Speaking on national television Saturday night for the first time in 20 years, Havel said, “We’ll negotiate with the government if it’s ready to negotiate with us, but only at the highest level.” Earlier, Havel said the party had offered low-level talks.

Adding to the sense here that a new political alignment may be imminent were signs that the Civic Forum and caretaker Prime Minister Ladislav Adamec may be joining forces. Adamec resigned from the ruling Communist Party Presidium over the weekend, allegedly because “I don’t want to work with such people.” He also submitted his resignation as prime minister but stayed on in a caretaker role.

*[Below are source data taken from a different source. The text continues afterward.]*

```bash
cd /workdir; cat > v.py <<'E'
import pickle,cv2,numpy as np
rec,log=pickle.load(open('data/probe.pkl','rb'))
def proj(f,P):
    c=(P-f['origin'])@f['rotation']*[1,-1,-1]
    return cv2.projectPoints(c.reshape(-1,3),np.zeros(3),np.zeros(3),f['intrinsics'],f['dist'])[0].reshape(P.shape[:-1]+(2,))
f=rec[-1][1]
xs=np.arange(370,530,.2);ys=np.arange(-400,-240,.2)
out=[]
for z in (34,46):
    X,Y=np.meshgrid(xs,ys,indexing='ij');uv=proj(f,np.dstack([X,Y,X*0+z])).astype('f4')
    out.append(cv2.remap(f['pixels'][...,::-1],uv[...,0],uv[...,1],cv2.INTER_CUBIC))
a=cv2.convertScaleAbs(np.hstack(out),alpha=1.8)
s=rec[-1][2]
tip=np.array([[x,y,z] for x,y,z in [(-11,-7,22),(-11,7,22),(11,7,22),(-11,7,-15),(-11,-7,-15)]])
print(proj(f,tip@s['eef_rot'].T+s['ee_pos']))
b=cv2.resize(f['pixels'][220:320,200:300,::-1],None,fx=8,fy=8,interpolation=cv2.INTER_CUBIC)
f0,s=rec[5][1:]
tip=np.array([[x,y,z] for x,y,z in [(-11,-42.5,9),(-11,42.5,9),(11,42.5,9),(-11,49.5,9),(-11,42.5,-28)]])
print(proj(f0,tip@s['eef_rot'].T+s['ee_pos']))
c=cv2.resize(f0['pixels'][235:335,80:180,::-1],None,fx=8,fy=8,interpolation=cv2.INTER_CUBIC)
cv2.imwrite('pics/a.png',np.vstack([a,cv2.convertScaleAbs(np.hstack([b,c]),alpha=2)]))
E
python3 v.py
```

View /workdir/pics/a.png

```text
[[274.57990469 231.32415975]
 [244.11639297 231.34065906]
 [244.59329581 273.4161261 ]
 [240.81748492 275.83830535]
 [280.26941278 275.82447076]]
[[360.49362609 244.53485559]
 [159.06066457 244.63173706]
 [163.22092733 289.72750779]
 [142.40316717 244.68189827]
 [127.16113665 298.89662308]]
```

A spokesman for the Civic Forum said at a press conference Saturday night that nine of its members would meet with Adamec today. Earlier Saturday, Havel urged support for Adamec at a rally that attracted a crowd officially estimated at 500,000 to 800,000.

Television, which had stuck closely to the party line through most of Friday, broke a 20-year precedent Saturday with extensive live coverage of both the giant Prague rally and a second demonstration that drew about 60,000 people in the Slovak capital, Bratislava.

Events here have now developed such a powerful momentum that workers at both the state television network and the Ministry of Education announced they will join a planned nationwide general strike Monday that is billed as a referendum on Communist rule.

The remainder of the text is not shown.